Navigating your relationship- Is it yar?

What does it feel like to be in a strong We relationship with a customer? Or, similarly, what does it feel like, as a customer, to be in a strong We relationship with a company from whom you buy products or services?

I used to teach sailing. Not that I was ever very good at it, but my summer camp sailing experiences entitled me to get a job at a different summer camp as a teenage sailing instructor. I love sailing, especially the feeling of working, as one, with the boat as we navigate the wind and waves.

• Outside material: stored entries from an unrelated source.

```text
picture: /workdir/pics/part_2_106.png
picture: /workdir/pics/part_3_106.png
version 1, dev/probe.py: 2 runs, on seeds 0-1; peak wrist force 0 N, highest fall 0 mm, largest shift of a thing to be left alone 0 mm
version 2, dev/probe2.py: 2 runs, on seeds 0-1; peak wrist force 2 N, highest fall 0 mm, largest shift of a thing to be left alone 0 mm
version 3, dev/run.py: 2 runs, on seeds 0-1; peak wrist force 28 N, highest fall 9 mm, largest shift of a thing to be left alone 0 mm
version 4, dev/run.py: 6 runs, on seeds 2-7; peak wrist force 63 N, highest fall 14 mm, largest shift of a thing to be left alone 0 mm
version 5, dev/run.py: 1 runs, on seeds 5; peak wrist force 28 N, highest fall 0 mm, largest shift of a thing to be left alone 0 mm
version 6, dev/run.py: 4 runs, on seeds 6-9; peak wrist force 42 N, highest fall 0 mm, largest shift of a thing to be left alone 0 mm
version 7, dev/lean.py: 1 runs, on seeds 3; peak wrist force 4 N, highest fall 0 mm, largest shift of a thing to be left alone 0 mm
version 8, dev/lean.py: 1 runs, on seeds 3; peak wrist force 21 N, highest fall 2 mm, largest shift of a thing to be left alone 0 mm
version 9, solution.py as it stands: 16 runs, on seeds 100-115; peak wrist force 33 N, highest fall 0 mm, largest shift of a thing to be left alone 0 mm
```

This feeling is at its most intense and rewarding as the wind forces a boat to lean leeward, and, with the sheets (ropes) in my hand, I hike (lean) back to counter-balance this force and, together, the boat and I balance to create a faster speed.

In an interview in my book We (pages 83-84) my friend Karyn Kedar likens a great conversation to the movement of a sailboat, tacking to find its best course in the wind. Karyn’s sailing metaphor for a conversation reminded me of a scene from the 1940 film, The Philadelphia Story, in which Katherine Hepburn’s character, Tracy Lords, describes a favorite sailboat to Cary Grant’s character, C.K. Dexter Haven: “My, she was yar- it means easy to handle, quick to the helm, fast, right. Everything a boat should be.”

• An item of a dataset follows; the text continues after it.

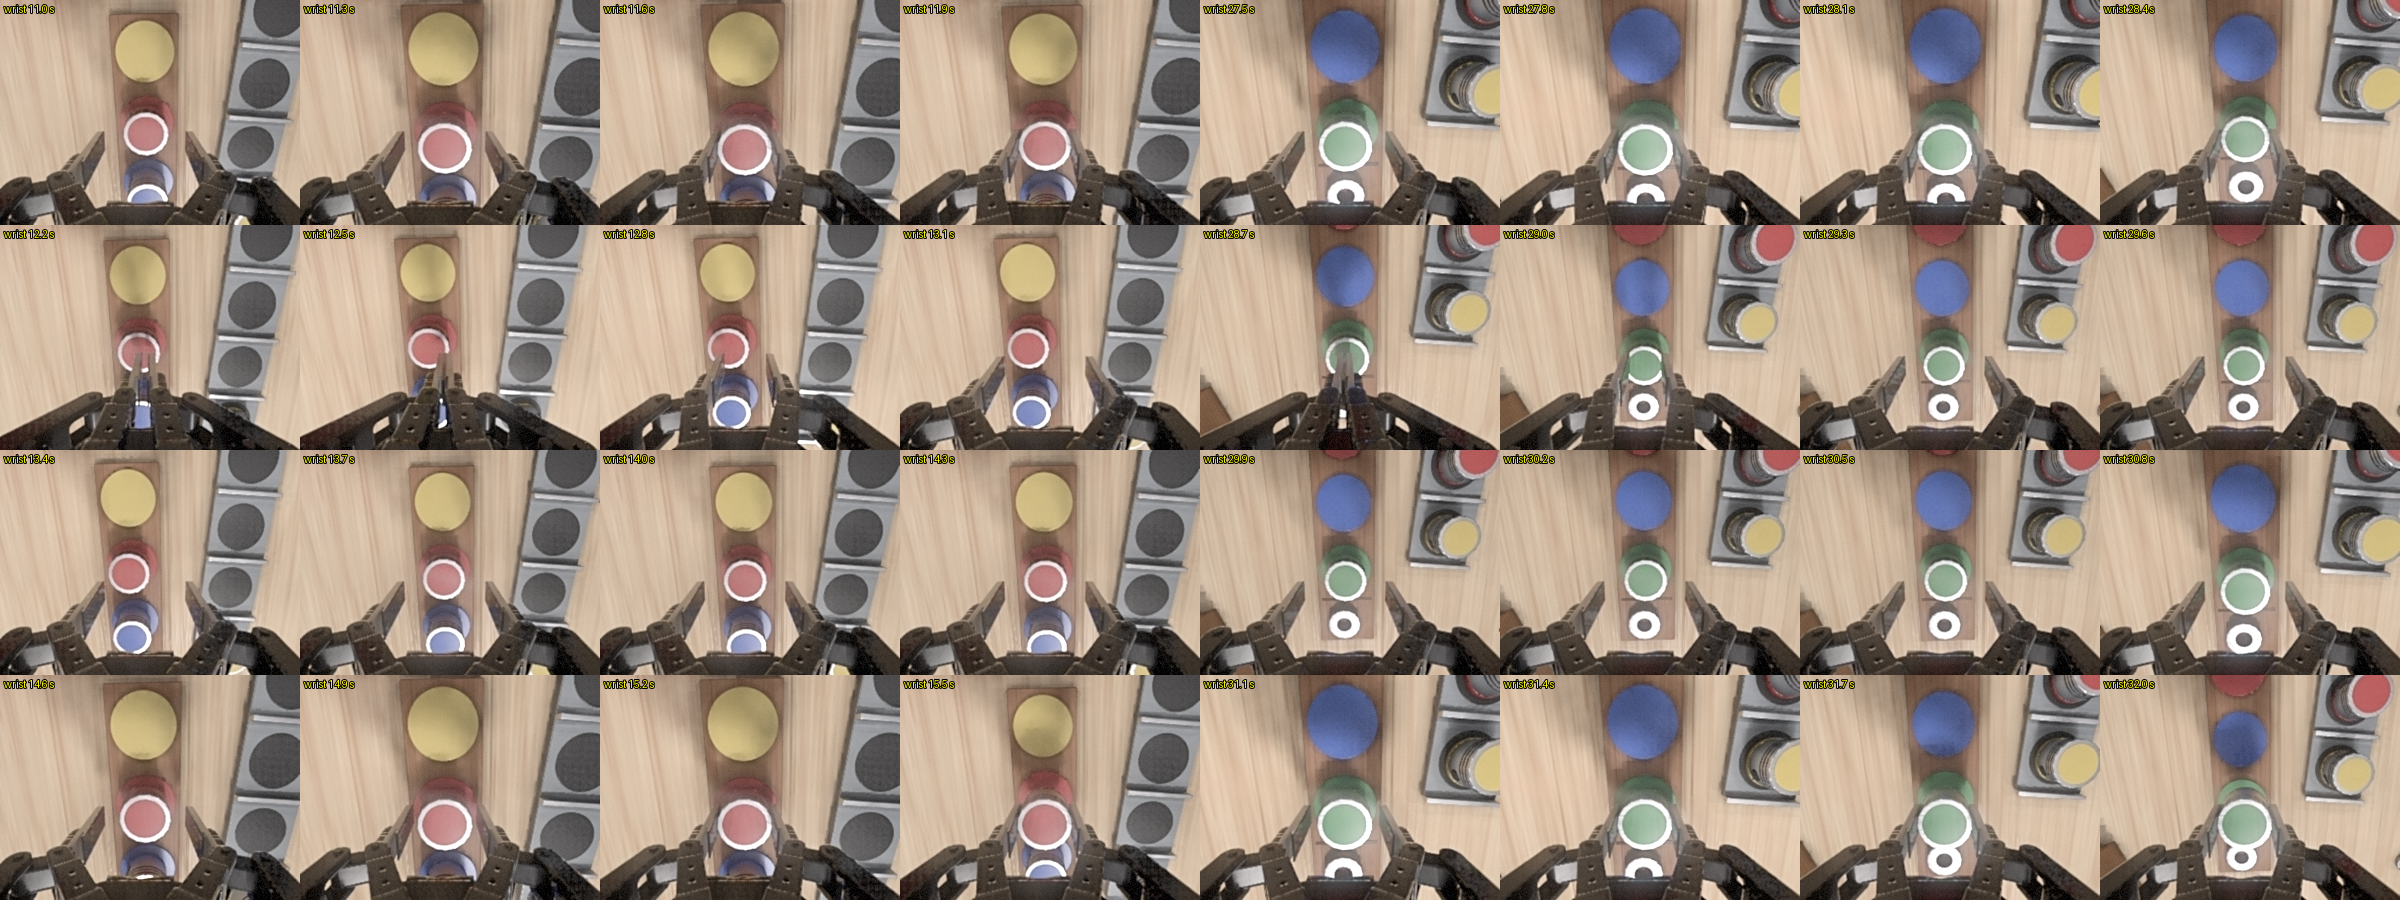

Now, I want to up the ante, beyond conversations. Yes, we want our conversations to feel yar, like the boat Tracy Lords describe. But I want whole relationships to feel yar. I want my customers and I to navigate our relationships the way a sleek, agile sailboat and the sailor collaborate as they skim across the water, tacking back and forth to reach their shared destination.

Are your best relationships yar? Do they move gracefully towards the future? Are you and your customer connected and collaborating like an agile boat and its skipper?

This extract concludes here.